Another embodiment can include a method for tumescent anesthesia-free treatment of a body lumen having a lumen wall. Such method can involve positioning an inflatable balloon assembly at a location in the body lumen to be treated, the inflatable balloon assembly having multiple porous balloon chambers folded around a guidewire. Moreover, the method can include unfolding and expanding the multiple porous balloon chambers of the inflatable balloon assembly into an unfolded configuration in a manner that outer walls of the multiple porous balloon chambers abut the lumen wall. Still further, the method can include forcing a sclerotherapeutic agent through one or more pores of the multiple porous balloon chambers to contact the lumen wall. The method also can include retaining the sclerotherapeutic agent between the lumen wall and the outer walls of the multiple porous balloon chambers when the multiple porous balloon chambers are in the unfolded configuration.
Another embodiment may include a device for administering a beneficial agent into a body lumen. As noted above, such beneficial agent may be a sclerotherapeutic agent. The device can include a balloon assembly having a compliant balloon chamber with a chamber wall and at least one pore in the chamber wall, the at least one pore being located at a reinforcement in the chamber wall.

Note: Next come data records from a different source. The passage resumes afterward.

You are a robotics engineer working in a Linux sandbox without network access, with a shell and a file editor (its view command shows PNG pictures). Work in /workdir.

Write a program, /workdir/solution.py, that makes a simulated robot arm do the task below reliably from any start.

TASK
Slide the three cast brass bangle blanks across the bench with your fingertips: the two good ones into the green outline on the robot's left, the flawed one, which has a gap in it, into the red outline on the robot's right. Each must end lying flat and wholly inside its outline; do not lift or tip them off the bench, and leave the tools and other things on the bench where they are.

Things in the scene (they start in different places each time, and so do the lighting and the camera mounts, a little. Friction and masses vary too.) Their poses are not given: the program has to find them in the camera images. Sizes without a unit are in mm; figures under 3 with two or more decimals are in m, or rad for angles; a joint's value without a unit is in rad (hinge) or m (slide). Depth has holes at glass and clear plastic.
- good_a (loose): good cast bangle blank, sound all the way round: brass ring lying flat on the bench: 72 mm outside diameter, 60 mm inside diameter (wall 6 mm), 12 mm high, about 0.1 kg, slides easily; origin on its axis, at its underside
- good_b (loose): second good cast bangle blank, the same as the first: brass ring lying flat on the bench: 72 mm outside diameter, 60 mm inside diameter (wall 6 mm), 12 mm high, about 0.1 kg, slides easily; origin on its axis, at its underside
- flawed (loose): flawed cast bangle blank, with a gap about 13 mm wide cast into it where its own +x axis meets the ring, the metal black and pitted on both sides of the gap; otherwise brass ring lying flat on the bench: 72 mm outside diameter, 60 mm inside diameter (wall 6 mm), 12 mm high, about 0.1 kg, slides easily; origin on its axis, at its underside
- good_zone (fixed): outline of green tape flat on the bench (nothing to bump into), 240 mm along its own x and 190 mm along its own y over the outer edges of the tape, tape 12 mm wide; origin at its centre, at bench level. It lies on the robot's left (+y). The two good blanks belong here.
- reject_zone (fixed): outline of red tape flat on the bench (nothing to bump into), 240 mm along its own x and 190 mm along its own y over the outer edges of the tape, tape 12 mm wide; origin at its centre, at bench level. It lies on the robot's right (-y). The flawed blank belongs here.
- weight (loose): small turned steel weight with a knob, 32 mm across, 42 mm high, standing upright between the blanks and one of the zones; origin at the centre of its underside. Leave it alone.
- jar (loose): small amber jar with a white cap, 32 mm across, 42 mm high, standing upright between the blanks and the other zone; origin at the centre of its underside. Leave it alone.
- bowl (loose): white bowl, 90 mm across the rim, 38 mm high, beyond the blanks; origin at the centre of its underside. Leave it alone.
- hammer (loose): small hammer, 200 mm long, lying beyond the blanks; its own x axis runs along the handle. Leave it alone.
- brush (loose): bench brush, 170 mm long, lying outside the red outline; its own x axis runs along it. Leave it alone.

It should be understood that the embodiments in this disclosure represent only a small fraction of the available options to practice the invention. In other words, the described embodiments are to be considered in all respects only as illustrative and not restrictive. Because of the broad applicability of the invention in the field sclerotherapy of body lumens, those with ordinary skills in the art will be able to design many additional embodiments, which will be within the scope of the invention. Accordingly, the present invention may be embodied in other specific forms without departing from its spirit or essential characteristics. The scope of the invention is, therefore, indicated by the appended claims rather than by the foregoing description. All changes that come within the meaning and range of equivalency of the claims are to be embraced within their scope.